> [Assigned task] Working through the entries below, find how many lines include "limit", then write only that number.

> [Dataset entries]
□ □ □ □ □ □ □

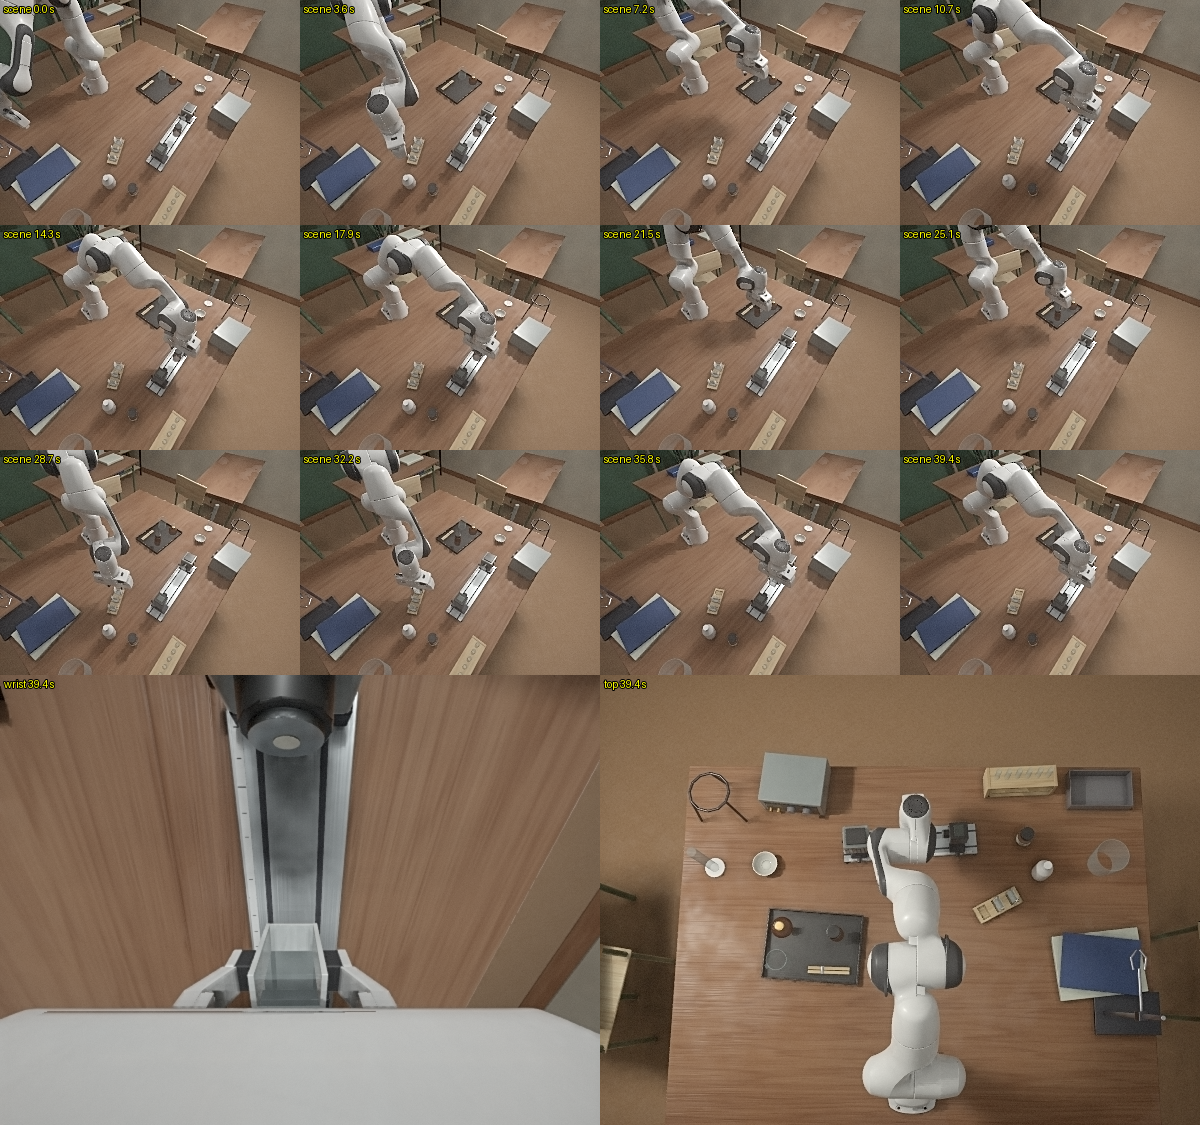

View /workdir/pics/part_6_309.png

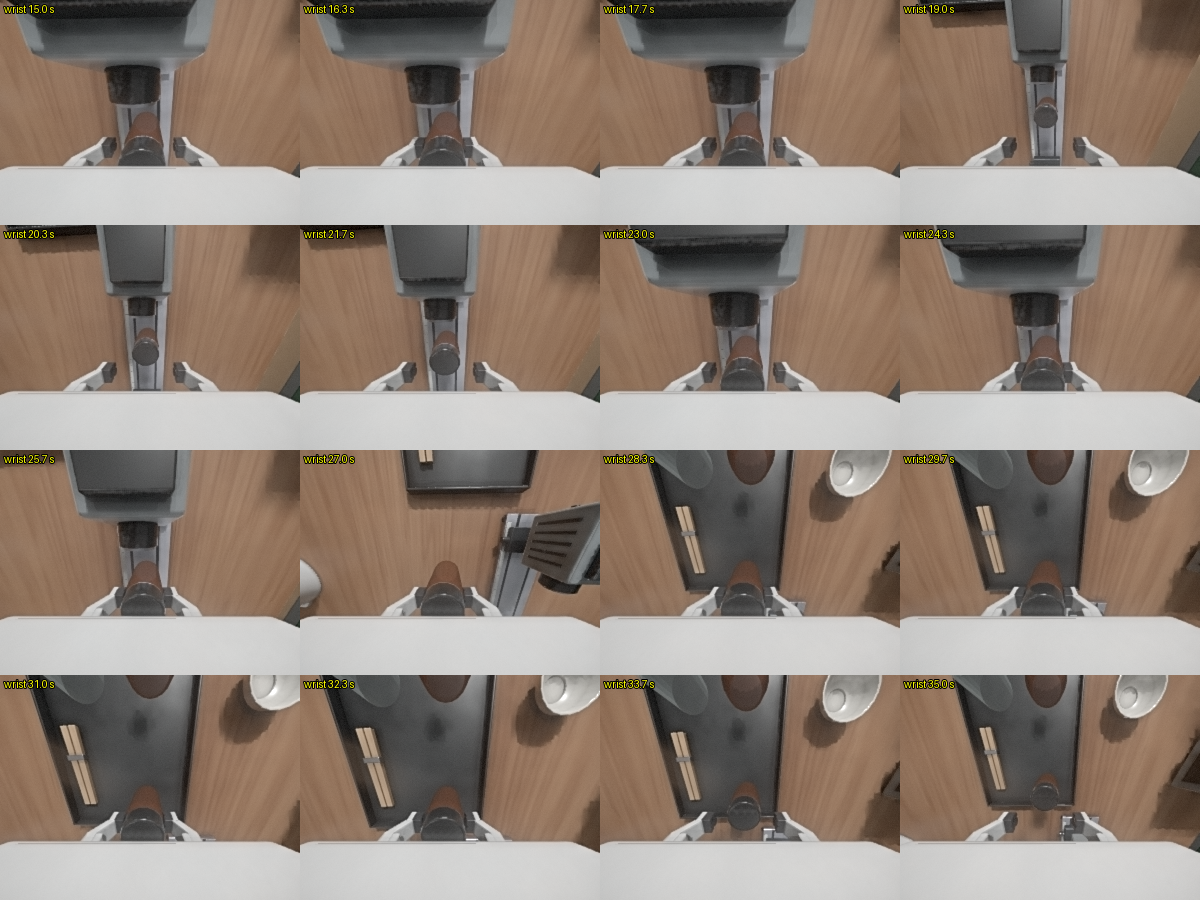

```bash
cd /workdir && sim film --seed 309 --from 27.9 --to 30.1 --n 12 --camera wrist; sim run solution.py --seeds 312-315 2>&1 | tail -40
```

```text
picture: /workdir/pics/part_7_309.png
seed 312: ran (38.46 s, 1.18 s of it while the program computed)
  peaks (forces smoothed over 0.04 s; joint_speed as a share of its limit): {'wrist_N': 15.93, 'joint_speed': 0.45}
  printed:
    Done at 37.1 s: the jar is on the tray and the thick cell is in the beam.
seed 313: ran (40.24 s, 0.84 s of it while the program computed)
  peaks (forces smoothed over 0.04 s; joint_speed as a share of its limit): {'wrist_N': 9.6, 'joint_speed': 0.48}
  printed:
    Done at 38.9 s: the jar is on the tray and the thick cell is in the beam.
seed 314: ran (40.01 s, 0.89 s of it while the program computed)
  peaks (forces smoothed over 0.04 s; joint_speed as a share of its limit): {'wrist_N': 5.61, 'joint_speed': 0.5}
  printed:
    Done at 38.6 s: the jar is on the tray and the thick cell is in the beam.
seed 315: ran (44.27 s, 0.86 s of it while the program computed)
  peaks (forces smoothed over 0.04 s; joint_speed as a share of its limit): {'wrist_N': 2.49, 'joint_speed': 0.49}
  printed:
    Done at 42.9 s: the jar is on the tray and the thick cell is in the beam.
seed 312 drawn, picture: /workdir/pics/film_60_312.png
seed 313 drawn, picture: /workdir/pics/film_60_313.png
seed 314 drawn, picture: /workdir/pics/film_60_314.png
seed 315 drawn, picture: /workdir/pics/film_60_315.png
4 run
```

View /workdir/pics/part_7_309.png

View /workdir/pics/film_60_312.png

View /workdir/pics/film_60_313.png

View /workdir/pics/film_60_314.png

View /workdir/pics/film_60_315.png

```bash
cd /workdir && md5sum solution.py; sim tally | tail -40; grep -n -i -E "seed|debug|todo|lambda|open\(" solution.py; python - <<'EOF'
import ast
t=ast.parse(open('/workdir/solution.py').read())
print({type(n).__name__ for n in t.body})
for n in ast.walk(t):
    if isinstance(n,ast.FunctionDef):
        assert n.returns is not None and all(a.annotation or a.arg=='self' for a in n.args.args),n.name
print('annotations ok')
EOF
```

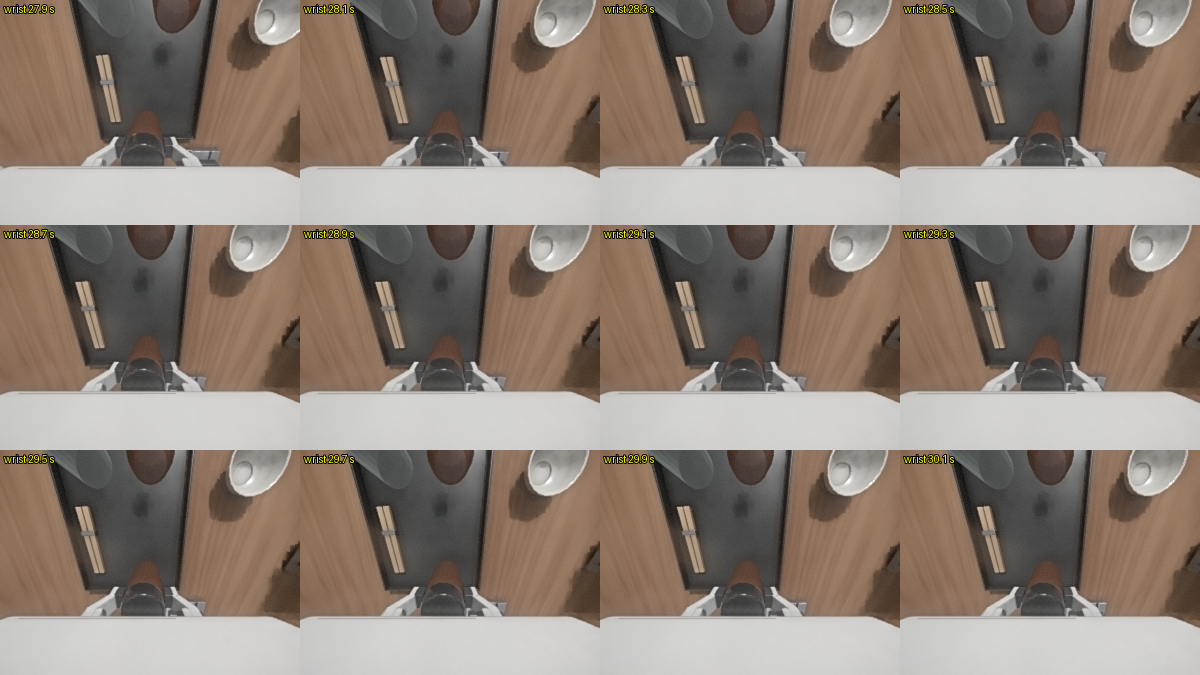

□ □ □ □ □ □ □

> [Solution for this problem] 4